Es lo que ha hecho desde los 15 años; desde entonces siempre ha estado en
pareja, y ahora dice querer “experimentar”, incluso “sufrir” la soledad.
Es por ello que quiere recuperar su apartamento en la ciudad y comienza a
distanciarse de Rémi, con quien vive en las afueras. Pero ¿de qué huye realmente Louise? De nuevo la puesta en escena de Rohmer contradice las palabras de su protagonista. Las características de Rémi y de su morada son una invitación no a buscar la soledad, sino a huir de ella; y eso es lo que en realidad está haciendo Louise. La tosquedad de su novio contrasta con el ansia por conocer gente de ésta, pero además el lugar donde viven representa la gelidez de sus relaciones: el apartado suburbio dónde está enclavado, las dificultades para salir y llegar a él, la funcionalidad geométrica de su construcción, los tonos asépticos de sus paredes, incluso los cuadros de Mondrian que las decoran van creando ese ambiente insoportable para Louise, la cual pretende encontrar la calidez añorada en su apartamento parisino. Una vez allí su intención es establecer constantes citas con los demás, hasta el punto que cuando no lo consigue miente a su amigo Octave y le dice que su soledad ha sido buscada. La angustia de su situación queda perfectamente reflejada en esa magnífica escena en la que es ella misma quien ha de llevarse el desayuno a la cama porque no tiene a nadie que lo haga o al menos con quien compartirlo. El final es uno de los más terribles de Rohmer. Tras sus tribulaciones y autoengaños Louise se aferra a lo último que le queda, a su relación con Rémi, y corre hacia su casa como hacia la salvación.

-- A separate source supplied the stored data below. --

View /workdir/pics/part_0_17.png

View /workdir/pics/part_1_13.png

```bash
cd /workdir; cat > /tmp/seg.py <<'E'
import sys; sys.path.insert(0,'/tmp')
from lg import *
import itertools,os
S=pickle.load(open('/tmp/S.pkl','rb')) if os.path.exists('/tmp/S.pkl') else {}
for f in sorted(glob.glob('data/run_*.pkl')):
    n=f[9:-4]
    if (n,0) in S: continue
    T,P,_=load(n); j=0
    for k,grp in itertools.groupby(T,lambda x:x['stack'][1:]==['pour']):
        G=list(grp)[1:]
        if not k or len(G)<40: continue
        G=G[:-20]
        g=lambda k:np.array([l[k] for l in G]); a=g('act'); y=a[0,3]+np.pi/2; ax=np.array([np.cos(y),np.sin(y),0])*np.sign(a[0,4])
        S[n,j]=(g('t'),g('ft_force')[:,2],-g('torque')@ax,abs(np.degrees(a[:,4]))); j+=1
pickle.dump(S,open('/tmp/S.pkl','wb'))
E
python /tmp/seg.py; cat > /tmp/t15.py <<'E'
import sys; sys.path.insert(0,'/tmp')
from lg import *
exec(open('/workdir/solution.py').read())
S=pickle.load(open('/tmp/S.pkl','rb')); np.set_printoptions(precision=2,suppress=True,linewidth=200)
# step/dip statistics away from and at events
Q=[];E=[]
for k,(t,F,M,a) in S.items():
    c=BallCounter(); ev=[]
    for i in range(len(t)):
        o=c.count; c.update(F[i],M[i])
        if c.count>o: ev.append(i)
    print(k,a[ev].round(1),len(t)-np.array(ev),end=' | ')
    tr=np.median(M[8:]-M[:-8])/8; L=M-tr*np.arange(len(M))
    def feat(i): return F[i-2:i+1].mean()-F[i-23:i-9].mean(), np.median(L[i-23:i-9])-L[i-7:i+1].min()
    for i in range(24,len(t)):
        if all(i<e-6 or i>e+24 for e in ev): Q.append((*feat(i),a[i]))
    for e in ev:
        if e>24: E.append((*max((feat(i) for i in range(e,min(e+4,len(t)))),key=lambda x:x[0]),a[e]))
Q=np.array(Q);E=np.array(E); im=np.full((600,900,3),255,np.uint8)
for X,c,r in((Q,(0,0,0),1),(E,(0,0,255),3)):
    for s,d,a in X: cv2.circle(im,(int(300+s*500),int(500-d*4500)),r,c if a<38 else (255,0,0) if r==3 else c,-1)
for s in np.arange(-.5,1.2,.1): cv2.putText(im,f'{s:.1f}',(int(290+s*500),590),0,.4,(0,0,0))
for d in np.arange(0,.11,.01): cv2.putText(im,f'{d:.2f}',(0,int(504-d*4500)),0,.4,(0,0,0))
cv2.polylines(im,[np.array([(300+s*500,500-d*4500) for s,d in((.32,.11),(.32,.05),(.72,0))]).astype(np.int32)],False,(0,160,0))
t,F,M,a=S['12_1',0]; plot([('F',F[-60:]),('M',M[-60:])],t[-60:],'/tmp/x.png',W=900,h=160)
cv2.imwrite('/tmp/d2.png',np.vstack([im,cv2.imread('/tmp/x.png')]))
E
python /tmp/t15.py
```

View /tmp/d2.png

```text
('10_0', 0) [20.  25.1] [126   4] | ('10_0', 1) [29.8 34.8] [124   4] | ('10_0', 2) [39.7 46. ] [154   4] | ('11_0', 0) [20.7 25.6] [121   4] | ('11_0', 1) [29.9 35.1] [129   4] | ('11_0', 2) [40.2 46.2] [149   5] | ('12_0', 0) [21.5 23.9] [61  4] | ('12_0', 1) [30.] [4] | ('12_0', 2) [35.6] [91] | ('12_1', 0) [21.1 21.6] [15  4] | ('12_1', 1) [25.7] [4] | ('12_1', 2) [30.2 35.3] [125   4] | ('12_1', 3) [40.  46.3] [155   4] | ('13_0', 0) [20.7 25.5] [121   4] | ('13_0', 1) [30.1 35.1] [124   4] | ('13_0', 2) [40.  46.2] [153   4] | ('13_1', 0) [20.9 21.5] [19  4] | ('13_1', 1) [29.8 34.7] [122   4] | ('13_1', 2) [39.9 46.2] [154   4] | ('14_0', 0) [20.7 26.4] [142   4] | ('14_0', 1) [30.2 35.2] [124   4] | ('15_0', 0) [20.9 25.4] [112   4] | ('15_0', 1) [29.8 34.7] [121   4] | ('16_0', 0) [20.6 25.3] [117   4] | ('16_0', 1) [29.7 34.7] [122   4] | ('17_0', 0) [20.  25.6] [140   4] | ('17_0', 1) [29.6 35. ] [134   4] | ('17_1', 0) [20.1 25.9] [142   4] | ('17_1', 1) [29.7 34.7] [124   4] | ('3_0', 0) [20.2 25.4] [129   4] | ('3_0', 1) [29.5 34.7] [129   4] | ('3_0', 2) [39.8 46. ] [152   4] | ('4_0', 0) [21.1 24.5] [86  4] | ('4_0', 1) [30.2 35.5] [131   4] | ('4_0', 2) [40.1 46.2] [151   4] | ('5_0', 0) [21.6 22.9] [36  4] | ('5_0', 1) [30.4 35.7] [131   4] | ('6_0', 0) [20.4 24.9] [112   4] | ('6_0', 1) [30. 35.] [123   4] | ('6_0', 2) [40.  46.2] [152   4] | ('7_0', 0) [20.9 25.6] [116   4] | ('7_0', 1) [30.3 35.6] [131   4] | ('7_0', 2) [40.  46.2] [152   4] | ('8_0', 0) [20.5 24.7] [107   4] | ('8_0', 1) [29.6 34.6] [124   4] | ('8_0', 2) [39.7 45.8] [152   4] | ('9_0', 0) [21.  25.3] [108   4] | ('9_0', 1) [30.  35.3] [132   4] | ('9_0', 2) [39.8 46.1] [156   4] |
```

En realidad está haciendo lo mismo que ha hecho siempre, huir de la soledad, aunque la compañía que ahora busca sea tan precaria y desilusionante como la película nos ha mostrado. Pero ni siquiera el triste consuelo que le quedaba a Frederic al final de El amor después del mediodía le está reservado a Louise. En una desangelada y gris madrugada la vemos avanzar por una desierta calle hasta que sale del plano y queda, por unos instantes, la calle vacía.